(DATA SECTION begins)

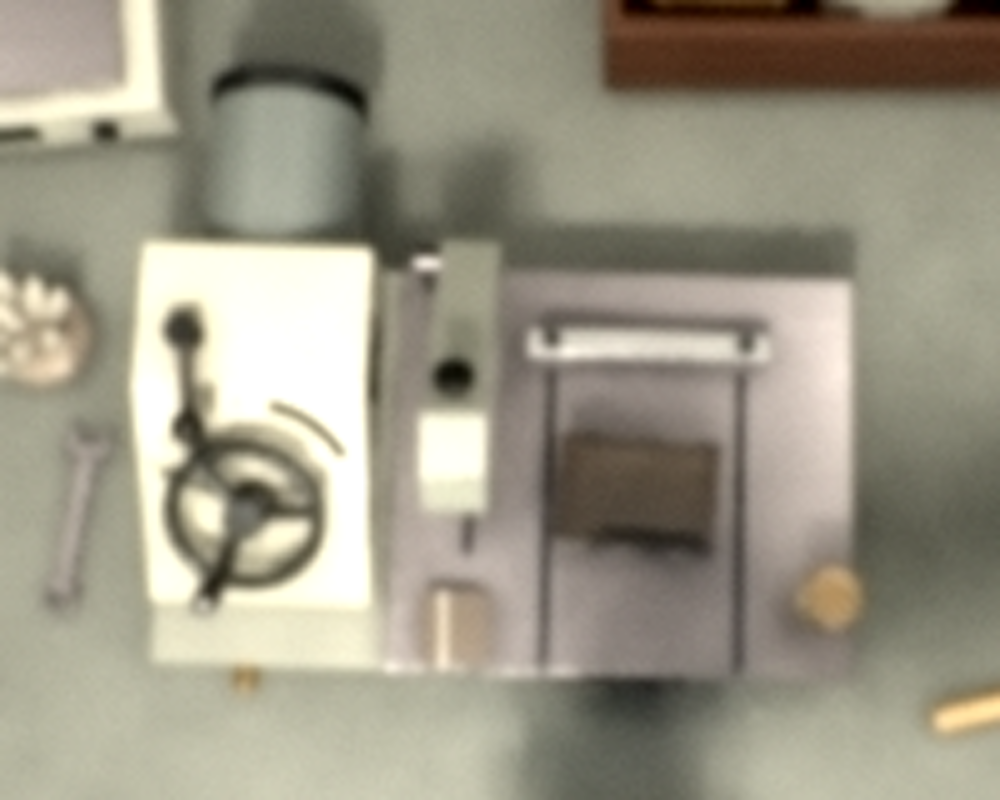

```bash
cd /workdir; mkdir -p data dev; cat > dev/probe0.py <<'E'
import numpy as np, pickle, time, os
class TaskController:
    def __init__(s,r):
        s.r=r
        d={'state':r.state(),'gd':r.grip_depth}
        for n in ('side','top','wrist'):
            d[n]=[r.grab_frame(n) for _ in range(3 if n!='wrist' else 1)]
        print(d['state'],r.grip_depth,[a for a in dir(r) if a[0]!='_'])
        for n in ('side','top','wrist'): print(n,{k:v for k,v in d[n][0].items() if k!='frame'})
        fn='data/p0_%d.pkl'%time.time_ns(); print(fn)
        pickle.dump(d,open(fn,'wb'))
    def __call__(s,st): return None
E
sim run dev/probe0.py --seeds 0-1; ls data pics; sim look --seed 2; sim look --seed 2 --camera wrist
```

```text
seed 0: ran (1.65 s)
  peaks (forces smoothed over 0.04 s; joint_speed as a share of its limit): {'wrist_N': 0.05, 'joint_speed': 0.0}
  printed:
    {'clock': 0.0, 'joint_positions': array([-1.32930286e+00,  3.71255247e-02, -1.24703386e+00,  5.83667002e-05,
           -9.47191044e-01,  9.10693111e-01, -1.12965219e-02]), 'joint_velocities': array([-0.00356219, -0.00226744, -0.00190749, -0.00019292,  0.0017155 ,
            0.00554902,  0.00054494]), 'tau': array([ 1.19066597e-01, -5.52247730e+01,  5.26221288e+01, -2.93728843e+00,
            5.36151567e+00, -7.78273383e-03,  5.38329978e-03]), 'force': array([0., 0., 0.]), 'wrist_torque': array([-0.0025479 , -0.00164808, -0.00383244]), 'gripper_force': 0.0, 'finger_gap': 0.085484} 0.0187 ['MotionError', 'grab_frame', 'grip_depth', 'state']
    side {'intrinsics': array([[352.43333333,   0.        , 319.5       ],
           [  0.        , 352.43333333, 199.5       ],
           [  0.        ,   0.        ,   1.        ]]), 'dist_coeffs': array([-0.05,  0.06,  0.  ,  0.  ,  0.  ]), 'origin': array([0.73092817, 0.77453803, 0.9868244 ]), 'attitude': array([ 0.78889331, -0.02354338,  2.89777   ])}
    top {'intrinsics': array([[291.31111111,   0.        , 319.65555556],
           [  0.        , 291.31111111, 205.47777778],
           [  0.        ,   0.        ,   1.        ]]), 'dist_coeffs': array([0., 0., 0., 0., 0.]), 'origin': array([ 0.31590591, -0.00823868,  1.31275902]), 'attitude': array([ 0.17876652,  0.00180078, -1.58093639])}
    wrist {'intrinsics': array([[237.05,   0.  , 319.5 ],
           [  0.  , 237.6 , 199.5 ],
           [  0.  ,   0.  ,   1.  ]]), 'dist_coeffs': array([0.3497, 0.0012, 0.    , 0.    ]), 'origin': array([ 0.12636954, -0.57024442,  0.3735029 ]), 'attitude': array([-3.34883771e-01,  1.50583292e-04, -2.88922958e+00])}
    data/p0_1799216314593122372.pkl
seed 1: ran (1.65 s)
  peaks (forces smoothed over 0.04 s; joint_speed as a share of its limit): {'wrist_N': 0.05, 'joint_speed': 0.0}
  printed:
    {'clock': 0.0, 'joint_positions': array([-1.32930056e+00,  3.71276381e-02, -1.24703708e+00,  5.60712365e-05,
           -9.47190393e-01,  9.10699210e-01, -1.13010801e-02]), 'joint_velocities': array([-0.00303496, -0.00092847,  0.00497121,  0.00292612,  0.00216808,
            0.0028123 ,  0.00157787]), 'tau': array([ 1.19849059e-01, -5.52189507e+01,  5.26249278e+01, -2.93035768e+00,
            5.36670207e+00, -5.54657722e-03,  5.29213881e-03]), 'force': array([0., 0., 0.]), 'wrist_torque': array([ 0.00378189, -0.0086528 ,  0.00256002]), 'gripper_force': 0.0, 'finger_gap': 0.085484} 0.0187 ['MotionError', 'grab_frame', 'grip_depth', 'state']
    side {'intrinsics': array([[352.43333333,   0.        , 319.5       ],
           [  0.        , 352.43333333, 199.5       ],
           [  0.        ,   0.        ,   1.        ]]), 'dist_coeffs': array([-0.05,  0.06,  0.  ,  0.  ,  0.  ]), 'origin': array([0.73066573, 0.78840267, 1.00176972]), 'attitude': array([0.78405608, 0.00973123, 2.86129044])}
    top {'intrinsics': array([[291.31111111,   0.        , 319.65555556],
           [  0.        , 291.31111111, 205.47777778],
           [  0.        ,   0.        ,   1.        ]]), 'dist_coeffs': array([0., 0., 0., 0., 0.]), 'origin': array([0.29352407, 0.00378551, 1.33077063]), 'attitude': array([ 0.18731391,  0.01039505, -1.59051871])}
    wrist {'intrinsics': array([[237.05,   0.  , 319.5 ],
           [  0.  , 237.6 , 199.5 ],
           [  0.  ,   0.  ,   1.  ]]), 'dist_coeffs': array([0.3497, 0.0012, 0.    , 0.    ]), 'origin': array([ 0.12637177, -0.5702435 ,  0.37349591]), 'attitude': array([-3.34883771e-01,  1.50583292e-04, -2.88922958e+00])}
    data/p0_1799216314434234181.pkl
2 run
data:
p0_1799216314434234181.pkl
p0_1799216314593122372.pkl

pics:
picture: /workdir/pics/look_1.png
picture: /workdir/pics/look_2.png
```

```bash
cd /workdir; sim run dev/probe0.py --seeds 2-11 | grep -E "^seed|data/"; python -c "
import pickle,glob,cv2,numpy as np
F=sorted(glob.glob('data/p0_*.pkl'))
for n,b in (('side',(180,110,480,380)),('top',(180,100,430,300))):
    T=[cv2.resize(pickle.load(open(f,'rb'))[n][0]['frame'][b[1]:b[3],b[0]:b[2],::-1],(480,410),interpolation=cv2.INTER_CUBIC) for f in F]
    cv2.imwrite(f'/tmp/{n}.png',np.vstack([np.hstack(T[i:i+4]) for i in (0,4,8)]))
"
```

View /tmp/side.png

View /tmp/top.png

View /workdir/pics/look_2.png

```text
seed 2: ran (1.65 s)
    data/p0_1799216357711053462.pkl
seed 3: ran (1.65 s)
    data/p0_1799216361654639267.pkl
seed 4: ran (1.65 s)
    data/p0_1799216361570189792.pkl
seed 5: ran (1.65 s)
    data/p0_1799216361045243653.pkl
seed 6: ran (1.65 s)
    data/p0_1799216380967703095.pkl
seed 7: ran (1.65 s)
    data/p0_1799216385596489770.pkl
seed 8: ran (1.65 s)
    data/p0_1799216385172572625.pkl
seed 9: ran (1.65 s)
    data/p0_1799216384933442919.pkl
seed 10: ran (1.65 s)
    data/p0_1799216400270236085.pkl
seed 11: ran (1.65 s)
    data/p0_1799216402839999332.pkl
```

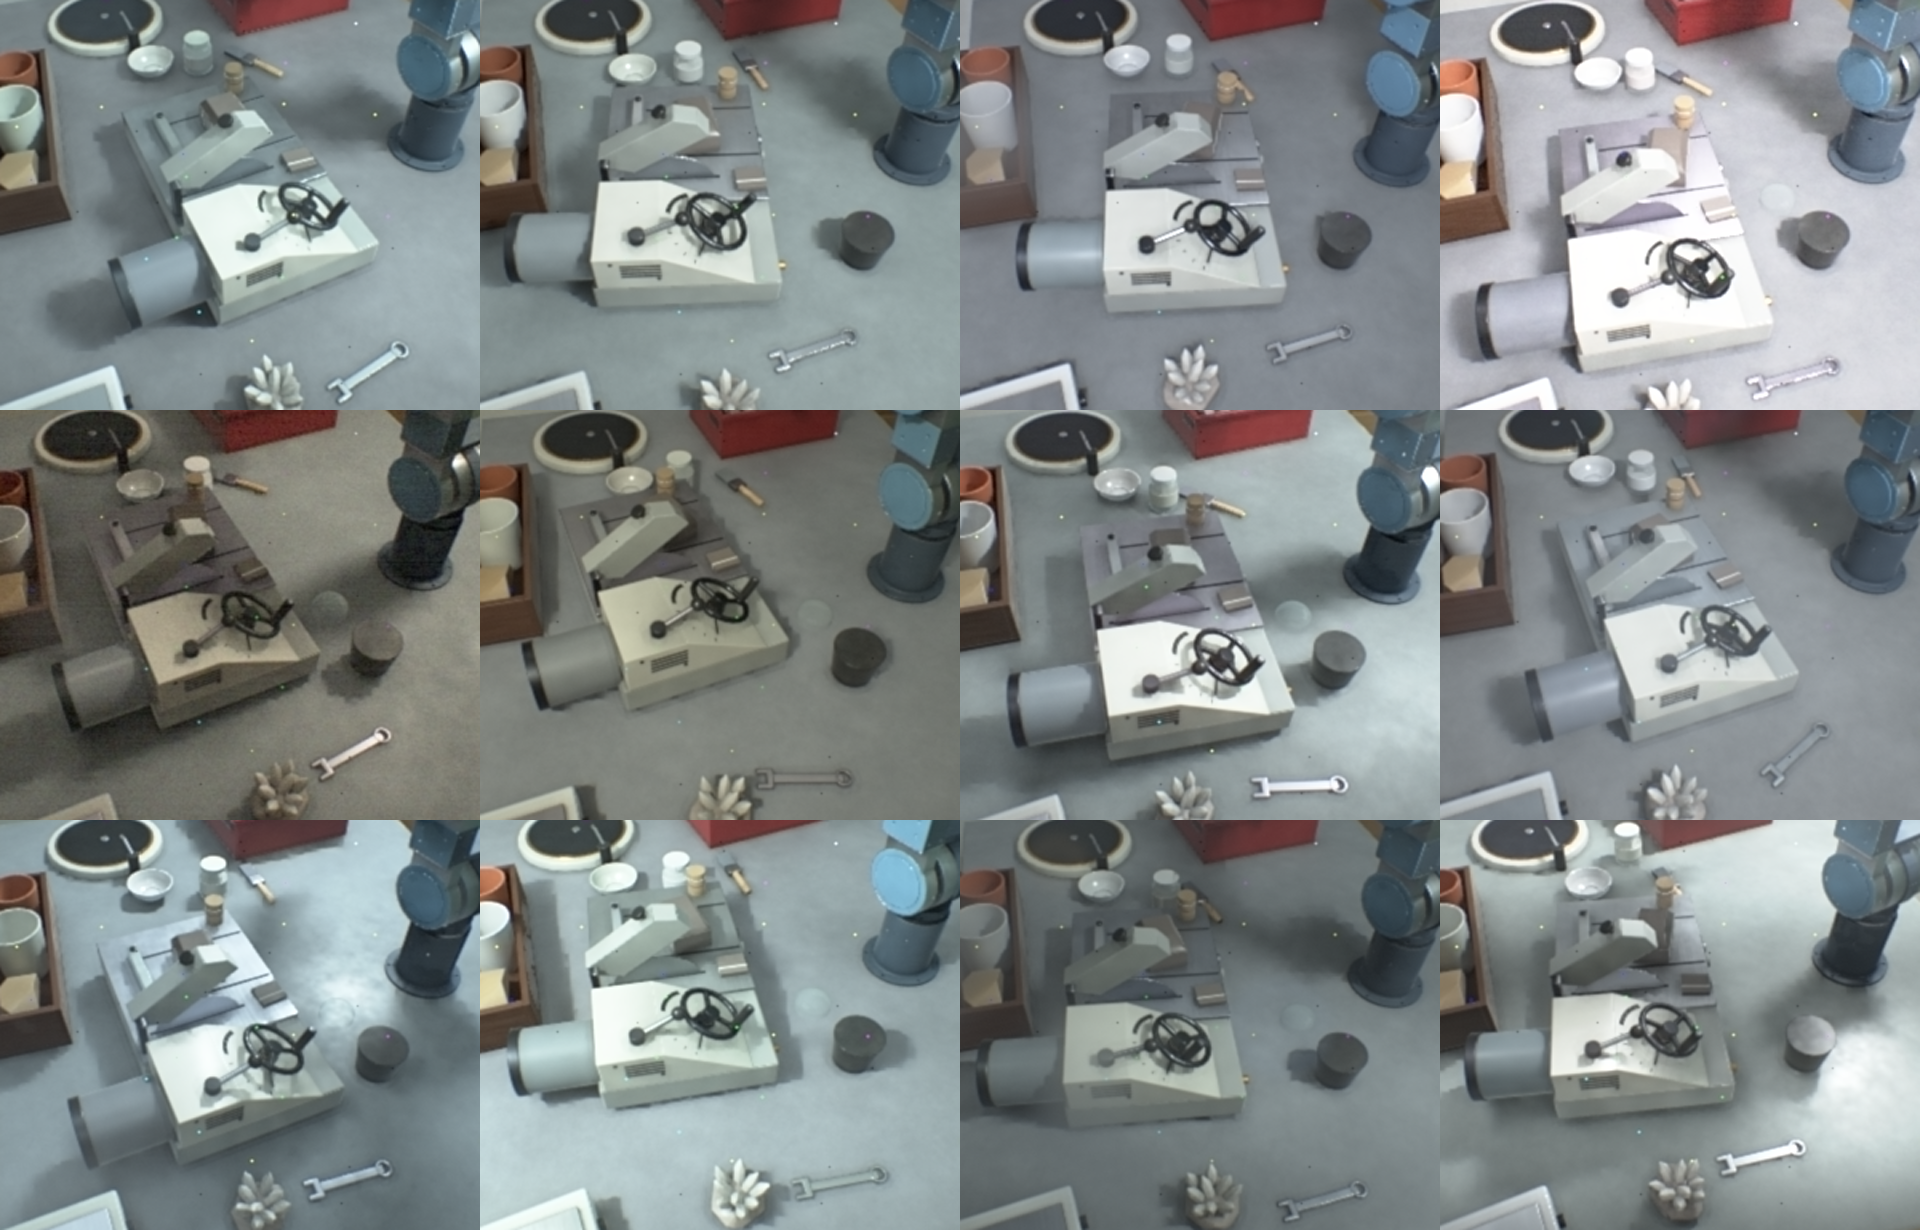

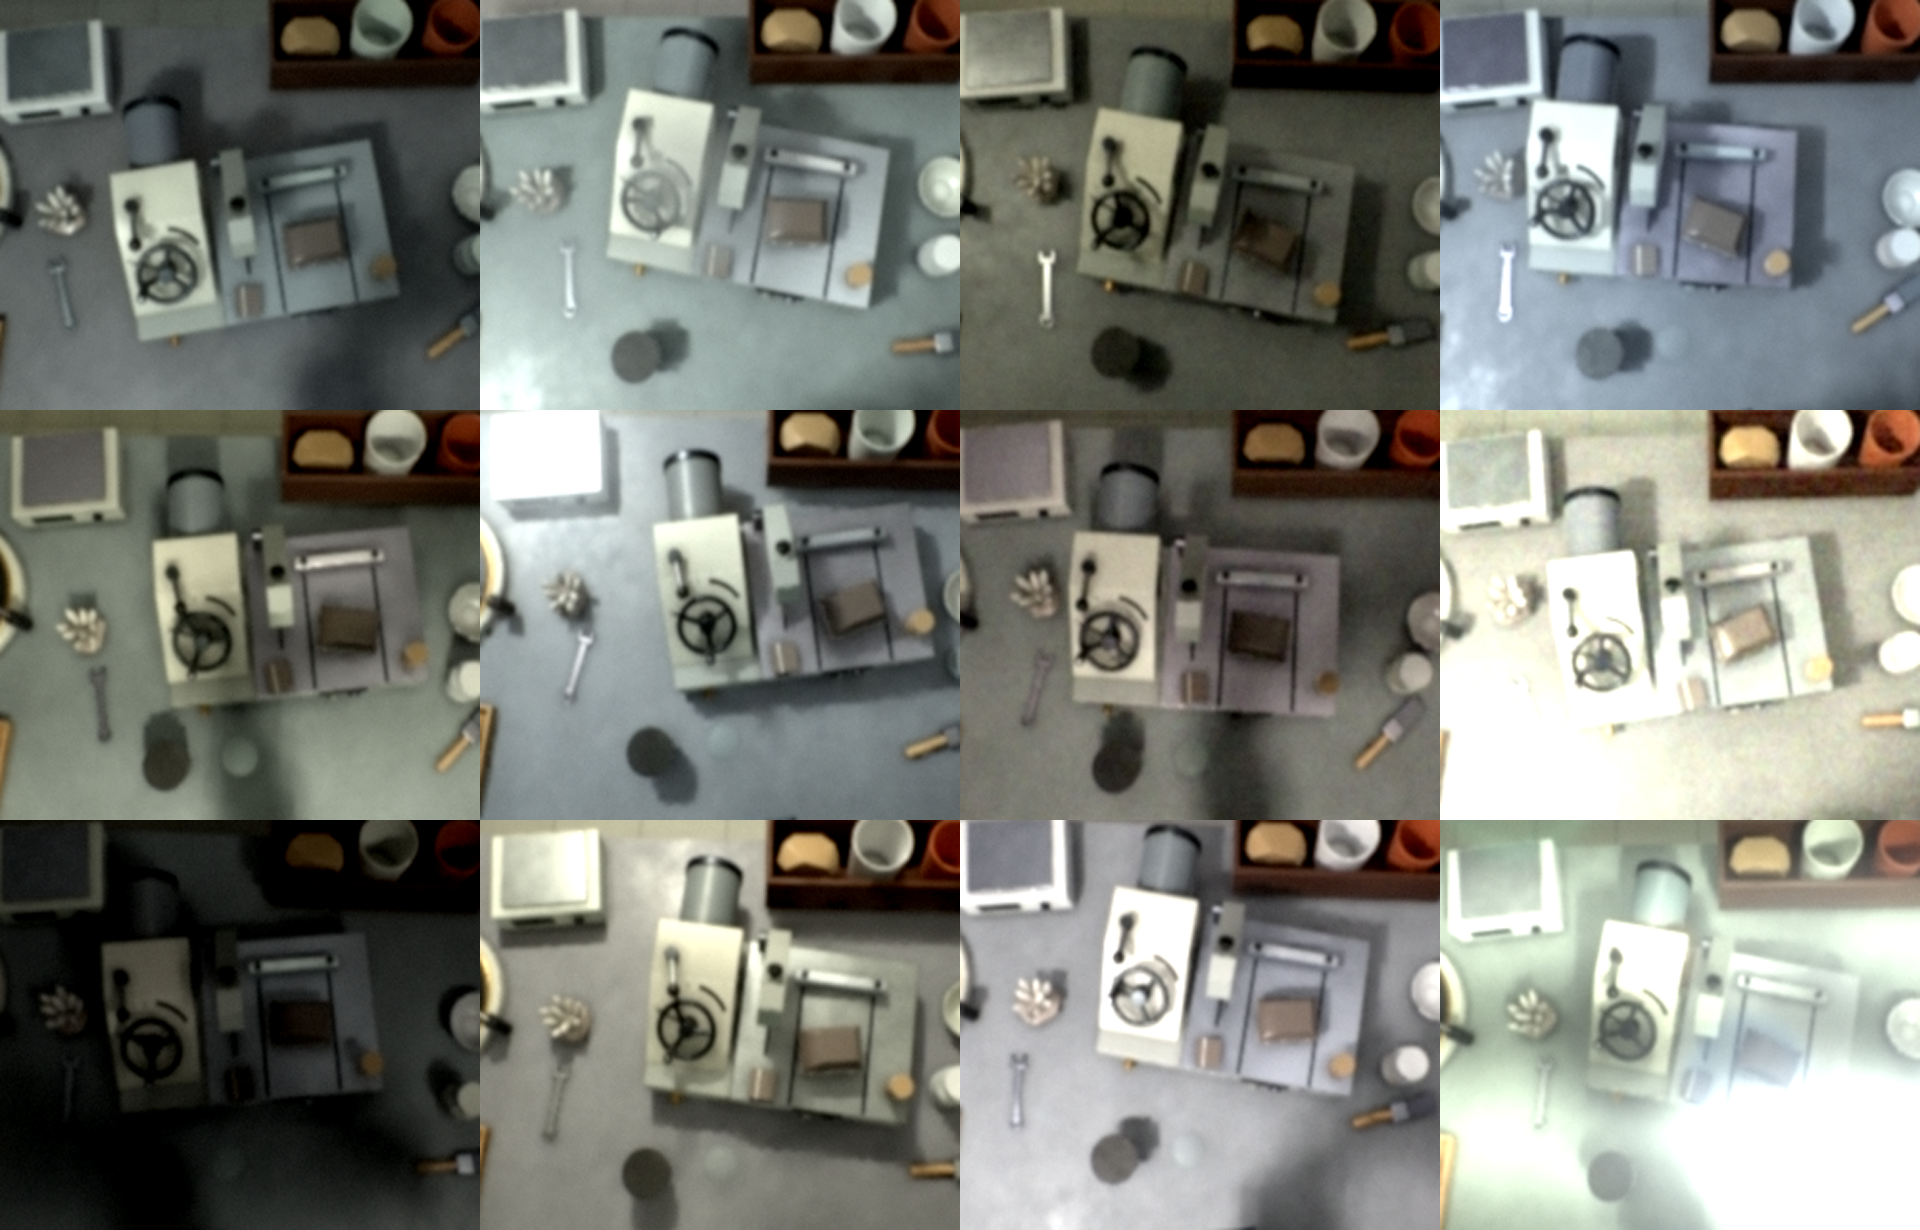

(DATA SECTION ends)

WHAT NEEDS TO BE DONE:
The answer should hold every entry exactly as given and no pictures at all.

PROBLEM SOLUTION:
```bash
cd /workdir; mkdir -p data dev; cat > dev/probe0.py <<'E'
import numpy as np, pickle, time, os
class TaskController:
    def __init__(s,r):
        s.r=r
        d={'state':r.state(),'gd':r.grip_depth}
        for n in ('side','top','wrist'):
            d[n]=[r.grab_frame(n) for _ in range(3 if n!='wrist' else 1)]
        print(d['state'],r.grip_depth,[a for a in dir(r) if a[0]!='_'])
        for n in ('side','top','wrist'): print(n,{k:v for k,v in d[n][0].items() if k!='frame'})
        fn='data/p0_%d.pkl'%time.time_ns(); print(fn)
        pickle.dump(d,open(fn,'wb'))
    def __call__(s,st): return None
E
sim run dev/probe0.py --seeds 0-1; ls data pics; sim look --seed 2; sim look --seed 2 --camera wrist
```

```text
seed 0: ran (1.65 s)
  peaks (forces smoothed over 0.04 s; joint_speed as a share of its limit): {'wrist_N': 0.05, 'joint_speed': 0.0}
  printed:
    {'clock': 0.0, 'joint_positions': array([-1.32930286e+00,  3.71255247e-02, -1.24703386e+00,  5.83667002e-05,
           -9.47191044e-01,  9.10693111e-01, -1.12965219e-02]), 'joint_velocities': array([-0.00356219, -0.00226744, -0.00190749, -0.00019292,  0.0017155 ,
            0.00554902,  0.00054494]), 'tau': array([ 1.19066597e-01, -5.52247730e+01,  5.26221288e+01, -2.93728843e+00,
            5.36151567e+00, -7.78273383e-03,  5.38329978e-03]), 'force': array([0., 0., 0.]), 'wrist_torque': array([-0.0025479 , -0.00164808, -0.00383244]), 'gripper_force': 0.0, 'finger_gap': 0.085484} 0.0187 ['MotionError', 'grab_frame', 'grip_depth', 'state']
    side {'intrinsics': array([[352.43333333,   0.        , 319.5       ],
           [  0.        , 352.43333333, 199.5       ],
           [  0.        ,   0.        ,   1.        ]]), 'dist_coeffs': array([-0.05,  0.06,  0.  ,  0.  ,  0.  ]), 'origin': array([0.73092817, 0.77453803, 0.9868244 ]), 'attitude': array([ 0.78889331, -0.02354338,  2.89777   ])}
    top {'intrinsics': array([[291.31111111,   0.        , 319.65555556],
           [  0.        , 291.31111111, 205.47777778],
           [  0.        ,   0.        ,   1.        ]]), 'dist_coeffs': array([0., 0., 0., 0., 0.]), 'origin': array([ 0.31590591, -0.00823868,  1.31275902]), 'attitude': array([ 0.17876652,  0.00180078, -1.58093639])}
    wrist {'intrinsics': array([[237.05,   0.  , 319.5 ],
           [  0.  , 237.6 , 199.5 ],
           [  0.  ,   0.  ,   1.  ]]), 'dist_coeffs': array([0.3497, 0.0012, 0.    , 0.    ]), 'origin': array([ 0.12636954, -0.57024442,  0.3735029 ]), 'attitude': array([-3.34883771e-01,  1.50583292e-04, -2.88922958e+00])}
    data/p0_1799216314593122372.pkl
seed 1: ran (1.65 s)
  peaks (forces smoothed over 0.04 s; joint_speed as a share of its limit): {'wrist_N': 0.05, 'joint_speed': 0.0}
  printed:
    {'clock': 0.0, 'joint_positions': array([-1.32930056e+00,  3.71276381e-02, -1.24703708e+00,  5.60712365e-05,
           -9.47190393e-01,  9.10699210e-01, -1.13010801e-02]), 'joint_velocities': array([-0.00303496, -0.00092847,  0.00497121,  0.00292612,  0.00216808,
            0.0028123 ,  0.00157787]), 'tau': array([ 1.19849059e-01, -5.52189507e+01,  5.26249278e+01, -2.93035768e+00,
            5.36670207e+00, -5.54657722e-03,  5.29213881e-03]), 'force': array([0., 0., 0.]), 'wrist_torque': array([ 0.00378189, -0.0086528 ,  0.00256002]), 'gripper_force': 0.0, 'finger_gap': 0.085484} 0.0187 ['MotionError', 'grab_frame', 'grip_depth', 'state']
    side {'intrinsics': array([[352.43333333,   0.        , 319.5       ],
           [  0.        , 352.43333333, 199.5       ],
           [  0.        ,   0.        ,   1.        ]]), 'dist_coeffs': array([-0.05,  0.06,  0.  ,  0.  ,  0.  ]), 'origin': array([0.73066573, 0.78840267, 1.00176972]), 'attitude': array([0.78405608, 0.00973123, 2.86129044])}
    top {'intrinsics': array([[291.31111111,   0.        , 319.65555556],
           [  0.        , 291.31111111, 205.47777778],
           [  0.        ,   0.        ,   1.        ]]), 'dist_coeffs': array([0., 0., 0., 0., 0.]), 'origin': array([0.29352407, 0.00378551, 1.33077063]), 'attitude': array([ 0.18731391,  0.01039505, -1.59051871])}
    wrist {'intrinsics': array([[237.05,   0.  , 319.5 ],
           [  0.  , 237.6 , 199.5 ],
           [  0.  ,   0.  ,   1.  ]]), 'dist_coeffs': array([0.3497, 0.0012, 0.    , 0.    ]), 'origin': array([ 0.12637177, -0.5702435 ,  0.37349591]), 'attitude': array([-3.34883771e-01,  1.50583292e-04, -2.88922958e+00])}
    data/p0_1799216314434234181.pkl
2 run
data:
p0_1799216314434234181.pkl
p0_1799216314593122372.pkl

pics:
picture: /workdir/pics/look_1.png
picture: /workdir/pics/look_2.png
```

```bash
cd /workdir; sim run dev/probe0.py --seeds 2-11 | grep -E "^seed|data/"; python -c "
import pickle,glob,cv2,numpy as np
F=sorted(glob.glob('data/p0_*.pkl'))
for n,b in (('side',(180,110,480,380)),('top',(180,100,430,300))):
    T=[cv2.resize(pickle.load(open(f,'rb'))[n][0]['frame'][b[1]:b[3],b[0]:b[2],::-1],(480,410),interpolation=cv2.INTER_CUBIC) for f in F]
    cv2.imwrite(f'/tmp/{n}.png',np.vstack([np.hstack(T[i:i+4]) for i in (0,4,8)]))
"
```

View /tmp/side.png

View /tmp/top.png

View /workdir/pics/look_2.png

```text
seed 2: ran (1.65 s)
    data/p0_1799216357711053462.pkl
seed 3: ran (1.65 s)
    data/p0_1799216361654639267.pkl
seed 4: ran (1.65 s)
    data/p0_1799216361570189792.pkl
seed 5: ran (1.65 s)
    data/p0_1799216361045243653.pkl
seed 6: ran (1.65 s)
    data/p0_1799216380967703095.pkl
seed 7: ran (1.65 s)
    data/p0_1799216385596489770.pkl
seed 8: ran (1.65 s)
    data/p0_1799216385172572625.pkl
seed 9: ran (1.65 s)
    data/p0_1799216384933442919.pkl
seed 10: ran (1.65 s)
    data/p0_1799216400270236085.pkl
seed 11: ran (1.65 s)
    data/p0_1799216402839999332.pkl
```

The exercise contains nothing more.